Friday 12 December 2014

The Arranged Lesbian Marriage, Changsha

Landing in Changsha airport, the accruing air mileage weighs heavy on my mind. In only two weeks we will be flying another short haul to spend a tropical Christmas in Hainan, China’s Hawaii. This trip however, lasting a mere four days, is serious business, judging by the short-notice departure and sober countenances.

The Leek is here to meet another daughter of mammon in order that they become good friends. From the little I can gather from my appalling Chinese, the dads are vague business associates, yet as much as I ask, finding out what sort of business is like trying to get blood out of a censored stone. We meet this chortling Santa-buddha hybrid first, matching his heftily bejewelled hustler rings with a name like Bing Baba or something. I ask the Leek who he is; she doesn't know the man, but he then hands her two fat stacks of thousand RMB notes. Dowry. I have never seen a thousand RMB note before, but I know that just one would suffice to cover my month’s wages. At the alienating sight of a small girl brandishing these orange wads as if they were trump cards (and I suppose in some ways they are), I become abruptly aware that I amongst million, hell, billionaires.

Just before the first extravagant dinnertime at one of those traditional spinning round tables, and the moment of the first encounter has arrived; everyone's on tenterhooks. The Leek is prepped on what she has to say. There are scuffles and peeping from behind a door, and finally the other wee meimei emerges, fully decked in Hello Kitty. The girls observe each other sheepishly, and after a little prodding from the anxious kin, they introduce themselves robotically, rehearsedly. Applause and relief ensue, followed by yet more dowry: two bags-full of overpriced plastic pink tack for mademoiselle; they have so much in common! I suck distractedly on an orange, contemplating how many of my clothes are from Primark.

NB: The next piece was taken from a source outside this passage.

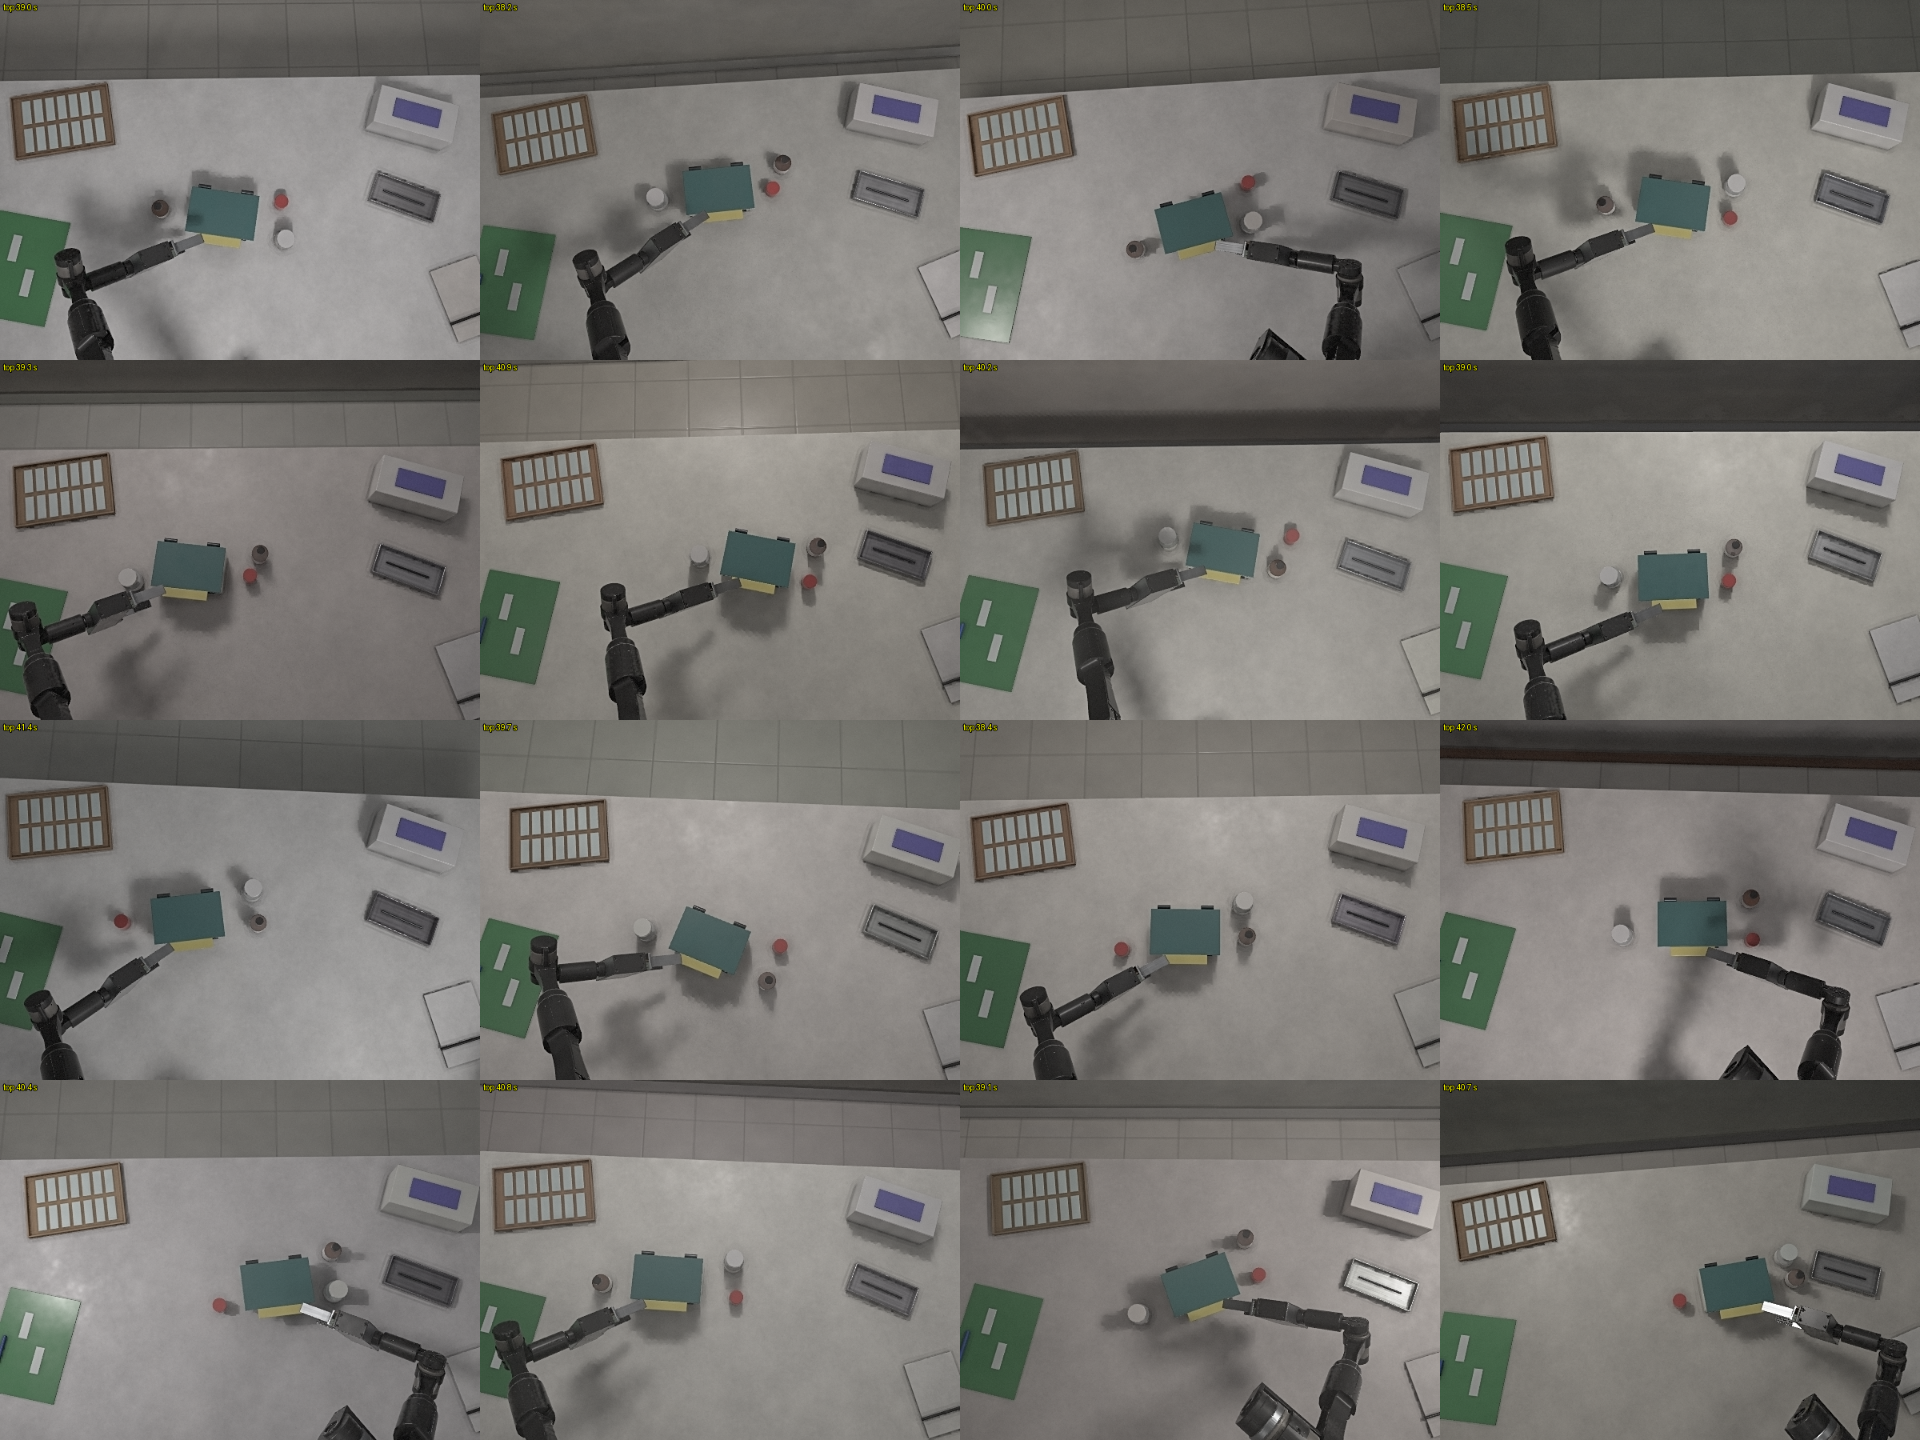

At the table, endless beautiful dishes are served up and everyone digs in, or rather pokes and picks with their chopsticks. As usual, most of this will end up being thrown away, but who cares? This is China at its most affluent, and the only thing connecting us to the salt of the earth is the miniature bowls of rice. Eventually the topic of conversation inevitably turns to me, being the odd one out. “We’re going to find you a Changsha nanpengyou,” snarls the sweaty millionaire. “Hey, how about that guy, he's single!” He points at the nondescript lad across the table and everyone howls with sadistic glee. I look down and feel my face reflect the scarlet crab carcass on my plate.

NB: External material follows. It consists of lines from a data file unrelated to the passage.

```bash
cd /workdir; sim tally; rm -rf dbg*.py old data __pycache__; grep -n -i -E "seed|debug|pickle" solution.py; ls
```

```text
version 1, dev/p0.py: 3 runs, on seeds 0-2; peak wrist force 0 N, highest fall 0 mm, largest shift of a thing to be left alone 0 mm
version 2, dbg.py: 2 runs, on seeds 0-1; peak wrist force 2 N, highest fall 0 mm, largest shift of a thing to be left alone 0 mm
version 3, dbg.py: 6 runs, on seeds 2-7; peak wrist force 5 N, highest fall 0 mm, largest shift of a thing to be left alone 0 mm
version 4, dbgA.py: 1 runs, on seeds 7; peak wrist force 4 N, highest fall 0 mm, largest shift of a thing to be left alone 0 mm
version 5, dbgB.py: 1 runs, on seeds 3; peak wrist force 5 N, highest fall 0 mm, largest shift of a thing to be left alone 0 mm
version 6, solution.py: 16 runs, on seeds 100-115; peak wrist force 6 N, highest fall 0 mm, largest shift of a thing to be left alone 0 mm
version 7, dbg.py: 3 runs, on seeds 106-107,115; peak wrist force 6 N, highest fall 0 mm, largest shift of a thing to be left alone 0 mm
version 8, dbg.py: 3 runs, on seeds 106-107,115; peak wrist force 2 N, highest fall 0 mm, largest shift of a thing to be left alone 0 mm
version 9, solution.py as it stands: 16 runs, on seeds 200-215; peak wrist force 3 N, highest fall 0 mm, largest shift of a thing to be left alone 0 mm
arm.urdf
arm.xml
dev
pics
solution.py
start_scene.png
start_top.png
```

Finishing up, I wolf down some transparent slush in a hollowed out baked papaya. Only afterwards do I discover that it was also worth a month in wages alone, since it was actually yanwo, or edible bird’s nest soup made from swiftlet saliva. Believed to possess multiple medicinal properties including raising libido, I notice it was only served to the women and girls. At the news of its cost, I consider throwing it back up to sell for something more useful and durable, but I suspect avian drool depreciates in value when peppered with human sick flecks. This whole situation is mind-blowing to say the least, to someone whose freeganism has gone from stealing-into-Waitrose-dumpsters-at-night to scrounging-off-China's-nouveau-riche. The former is probably less corrupt by a mile.


KTV, or Chinese extreme karaoke, is arbitrary for big events like weddings and golden anniversaries, so the occasion of a successful new Fauntleroy friendship culminates in a palatial KTV room complete with performance-purpose imperial staircase that leads to nowhere. Enduring an hour or so of ear-busting screeches from the happy couple, I'm finally persuaded to whip out my own classic, on the condition that I'm accompanied by the kid. I was once told a foreigner can win hearts in China with a love ballad under her belt, and right now winning hearts seems to mean winning opulence. It appears to work, because back in our swanky night lodgings in the city centre I'm shown to my room: a five-star double ensuite with digitised toilet gimmicks, some of which sound terrifyingly erotic. I decide this unjustified accommodation, even this whole new existence, however shrouded in mystery, moral-trafficking and hushed cash exchanges, can only be celebrated appropriately with a cigarette, nakedly wiggling my bum around the room to loud music. Sometimes, if I try really hard, I remember I'm actually from Reading.